The differentiation that these two girls employed was remarkable, but that wasn’t even my favorite aspect of the whole experience. In any relationship, respect is a building block that cannot be pushed aside. Mutual respect and authentic bonds between mentor and mentee make teaching run so much smoother.

After my very first vocal rehearsal (which included only the writer/director and myself), there was a lot of time to kill before either one of us could go home. She and I sat in the choir room for a couple minutes in silence. I may have met her earlier in the year, but I didn’t really know her that well. That showed during the practice of my song too. While I was now comfortable enough to sing in front of people, I was only ready to do the bare minimum in front of her. She is a super talented vocalist and I was intimidated to mess up in front of her. As someone with a ton more singing skill than me, it seemed like a foregone conclusion that she would pass judgement at any slip up on my part. This brings me back to the choir room after rehearsal. Slowly, as we realized sitting in silence for thirty or so minutes was going to kill us both, conversation between us began to brew. The more we talked, the more we felt more comfortable with the other.

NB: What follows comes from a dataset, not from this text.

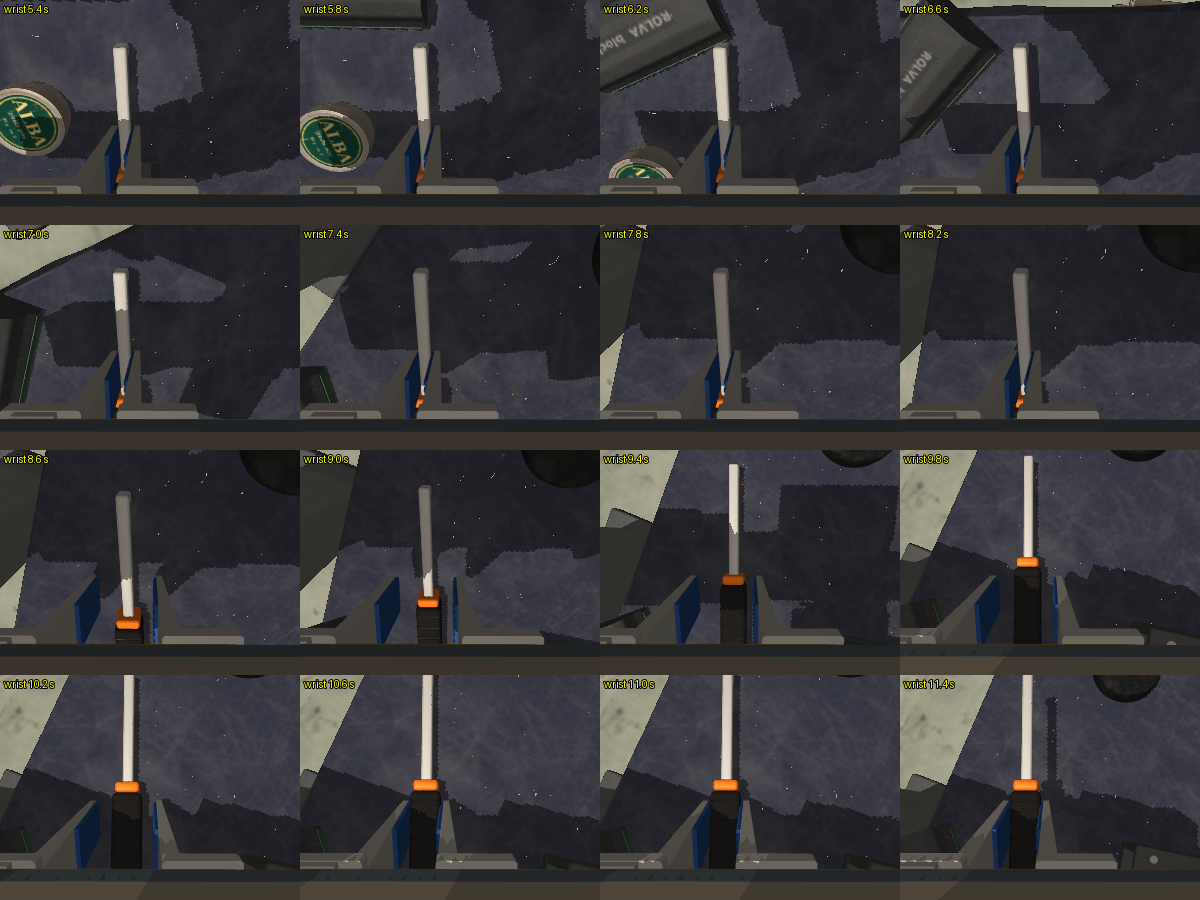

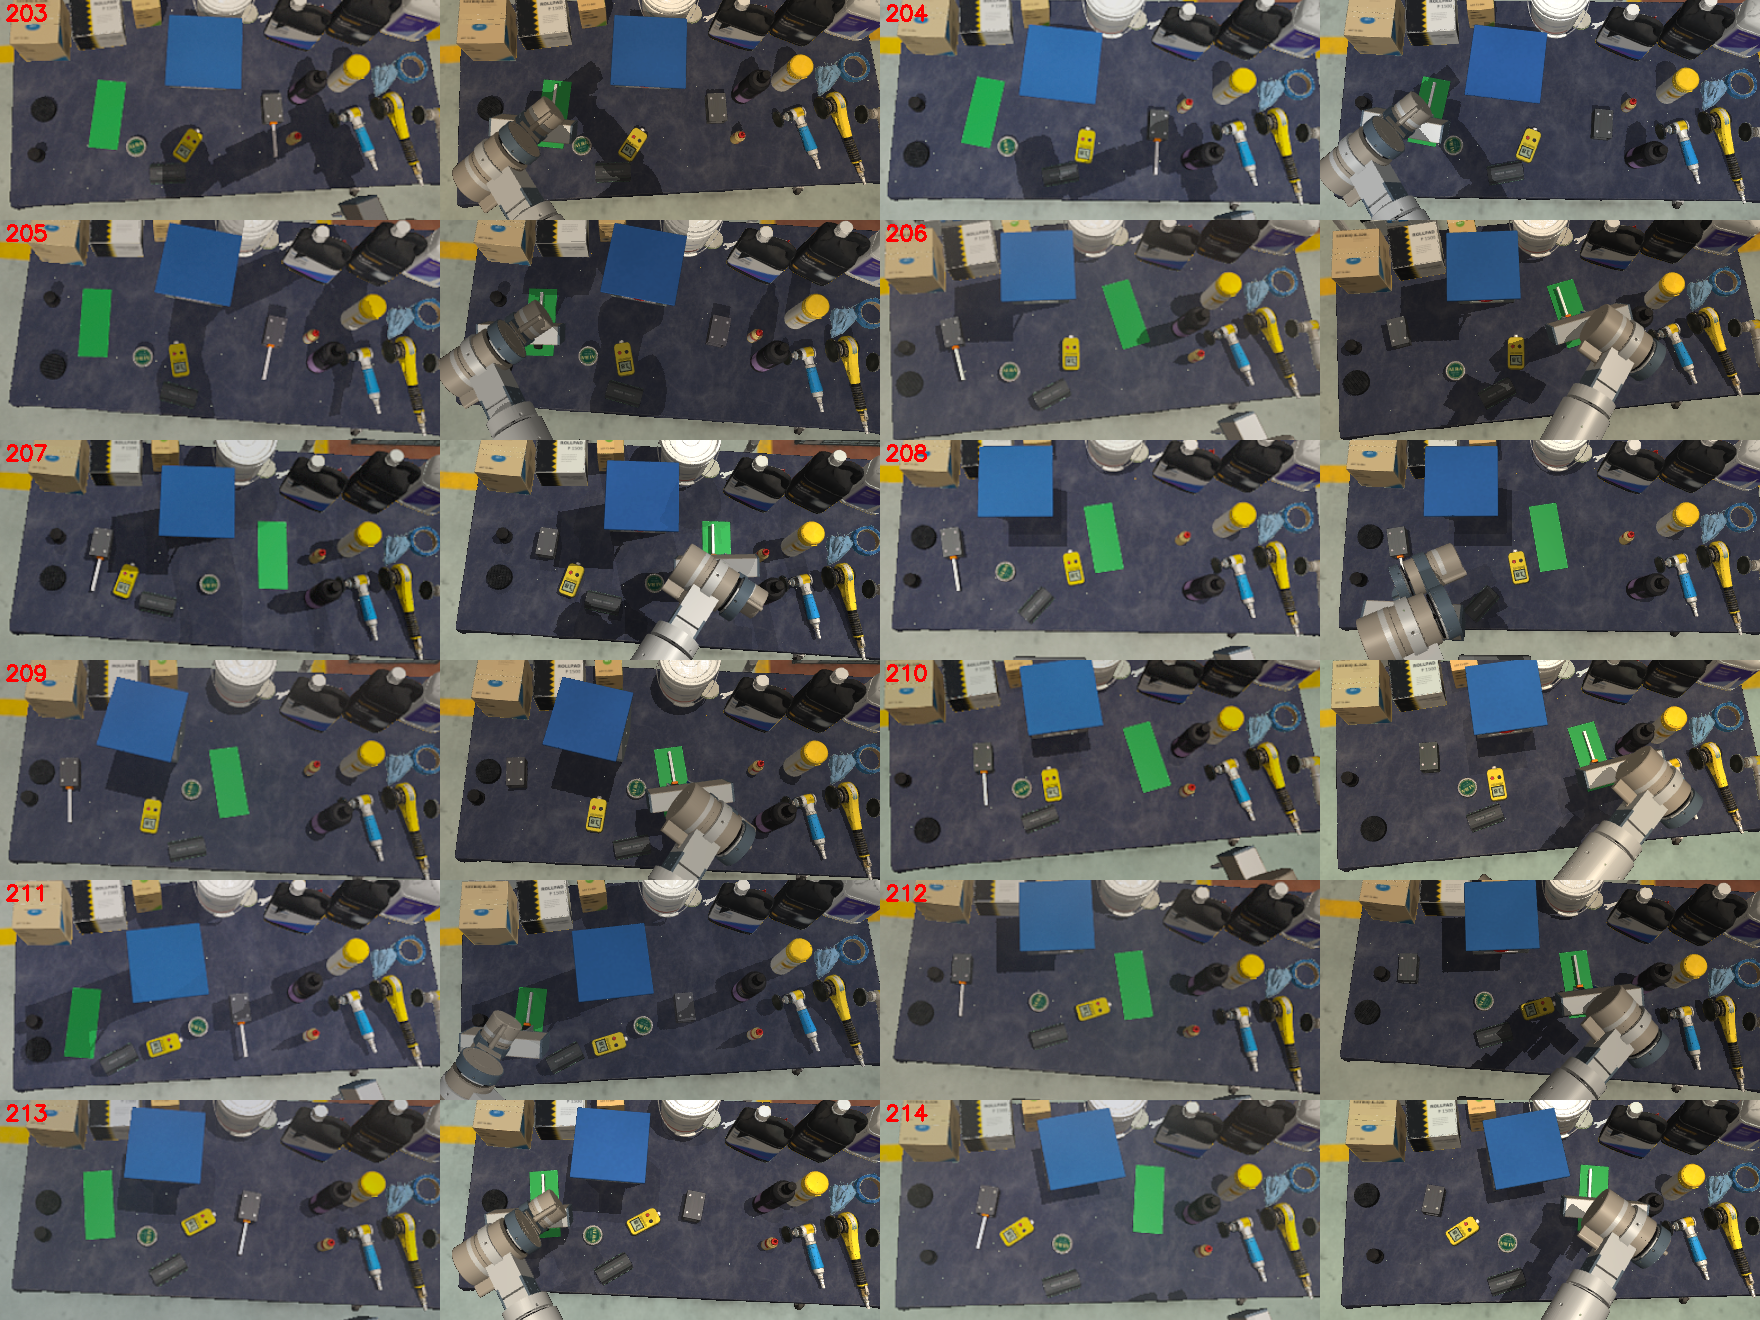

We started off talking about how we got into theater and our plans for the future (in theater and elsewhere). Our paths into theater (and how we originally fared socially) were very similar. This led us down different conversational paths. Soon we were discussing personal insecurities and upcoming decisions we were going to be faced with. Both of our comfort levels rose and we offered each other insight on these decisions, as well as trading embarrassing stories about self-doubt that filled the room with laughter. By the end of it, trust between us had skyrocketed.

At the beginning of the rehearsal, I was too anxious to talk unless I had to. Working on singing was painful to an extent, because outside of the actual song and any notes she had for me, there was no communication. Try sitting in a room with someone without talking to them. It doesn’t take long before that gets awkward. By the end of the rehearsal, I was no longer irrationally stressed out. An authentic bond had formed between us. At this point, she was no longer just my director, we were better friends than we had been before.

In the subsequent rehearsals, I was able to venture outside my comfort zone more often. Our dynamic had completely changed. No longer was I working for a team of directors, I was performing alongside my friends. Although they were not offputting prior to my conversations with them, I no longer worried when they gave me notes. It wasn’t personal, they just wanted to help me grow. Through that conversation, I had found out how much work had gone into developing the one act. They saw this show as their baby, and they entrusted me with a role in it. In turn, I entrusted the development of my acting game to them. If they were willing to put as much faith in me as they had, I could be comfortable enough to do the same. This mutual trust between teacher(s) and student only enhanced what we were working on. Both parties were enabled to produce higher quality work and ultimately, our jobs felt exponentially easier.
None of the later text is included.